My Verizon zinger has surely stood the test of time.

John-Michael Bond

I was still using a flip phone and was making fun of my friends for thinking they needed to spend over 400 dollars on a phone.

Richard Gaywood

No great story here. I think I followed along on a liveblog, because I'd made some (in hindsight quite accurate) guesses and I wanted to see how on the money I was. I was stuck in a contract on a (bloody awful) Windows phone at the time, and in the end I waited out the first iPhone entirely and skipped straight to the 3G. The iPhone 1 didn't launch in the UK for some prolonged amount of time anyway -- six months or so, I think.

Chris Rawson

I was at work, at PR Newswire in Cleveland. I wasn't the least bit interested in the iPhone at the time. I knew I'd be moving to New Zealand the next year, so committing to (and then breaking) a two-year contract with AT&T (barf) wasn't going to happen.

The price also turned me off. "$600 for a phone?! That's more than a PlayStation 3 costs, and the PS3 does way more." This statement has, of course, become utterly ridiculous in hindsight; I have spent north of NZ$1000 on an iPhone three times now (will be four when the next one comes out), and my PS3 is dead from its third "yellow light of death" failure and sitting in a closet.

Yoni Heisler

Alas, my iPhone story isn't terribly exciting. Stuck on Sprint at the time, and like Chris, intimidated by the unsubsidized pricetag, I wasn't able to pick up an iPhone on launch day.

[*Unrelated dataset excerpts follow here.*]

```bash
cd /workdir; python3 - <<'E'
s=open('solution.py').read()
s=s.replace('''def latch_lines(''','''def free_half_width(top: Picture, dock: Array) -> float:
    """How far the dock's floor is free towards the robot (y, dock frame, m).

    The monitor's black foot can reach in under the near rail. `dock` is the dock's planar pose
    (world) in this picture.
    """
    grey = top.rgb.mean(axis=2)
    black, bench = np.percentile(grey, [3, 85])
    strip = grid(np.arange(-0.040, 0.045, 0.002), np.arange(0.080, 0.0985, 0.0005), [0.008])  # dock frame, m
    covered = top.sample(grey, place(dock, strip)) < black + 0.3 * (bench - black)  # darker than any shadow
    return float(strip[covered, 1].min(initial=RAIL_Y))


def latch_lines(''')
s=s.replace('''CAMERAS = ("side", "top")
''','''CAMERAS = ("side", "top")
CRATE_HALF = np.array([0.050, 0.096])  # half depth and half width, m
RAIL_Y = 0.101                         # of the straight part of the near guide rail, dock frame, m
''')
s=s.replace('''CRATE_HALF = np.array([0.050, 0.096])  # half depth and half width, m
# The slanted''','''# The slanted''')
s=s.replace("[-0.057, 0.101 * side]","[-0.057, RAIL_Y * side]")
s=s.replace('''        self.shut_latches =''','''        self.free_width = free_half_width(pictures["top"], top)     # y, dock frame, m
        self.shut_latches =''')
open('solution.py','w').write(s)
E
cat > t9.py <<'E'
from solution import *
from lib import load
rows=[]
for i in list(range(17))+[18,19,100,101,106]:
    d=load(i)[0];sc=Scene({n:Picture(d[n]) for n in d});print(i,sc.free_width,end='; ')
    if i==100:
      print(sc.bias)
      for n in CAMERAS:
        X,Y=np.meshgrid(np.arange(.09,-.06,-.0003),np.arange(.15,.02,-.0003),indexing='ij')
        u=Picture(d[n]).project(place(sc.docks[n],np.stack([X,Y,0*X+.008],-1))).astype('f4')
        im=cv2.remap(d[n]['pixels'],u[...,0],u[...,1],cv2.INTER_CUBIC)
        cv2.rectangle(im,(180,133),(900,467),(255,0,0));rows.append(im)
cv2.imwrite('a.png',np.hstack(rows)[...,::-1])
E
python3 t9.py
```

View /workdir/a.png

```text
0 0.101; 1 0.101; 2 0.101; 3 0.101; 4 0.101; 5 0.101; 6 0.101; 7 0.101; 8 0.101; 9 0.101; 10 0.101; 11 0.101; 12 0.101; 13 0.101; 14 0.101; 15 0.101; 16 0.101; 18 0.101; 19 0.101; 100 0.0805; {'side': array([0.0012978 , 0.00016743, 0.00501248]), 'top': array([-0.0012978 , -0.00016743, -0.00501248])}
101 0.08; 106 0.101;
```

I did, however, trek down to the downtown Apple store in Chicago where I waited in line (inside the store) to finally get my hands on this magical device. I remember being particularly impressed with the weather app (swipe to the left.. a whole new city!)

Ah, times were simpler back then :)

Michael Grothaus

I was being briefed by Apple and being told I would need to be in AT&T's flagship store in Chicago for the launch. I have pics of the lines from launch day while I'm safely in the store playing with the iPhone.

Best part of that day was explaining to the Chicago White Sox owner that I didn't care who he was, I couldn't hold a phone for him; he needed to stand in line like everyone else.

Mike Rose

I'm not sure I remember... but I do know that during the Macworld keynote I was on the phone with Laurie Duncan, who was standing outside the Moscone auditorium watching on a repeater monitor. "iPhone -- they're calling it iPhone," she said, but I could barely hear her over the roar.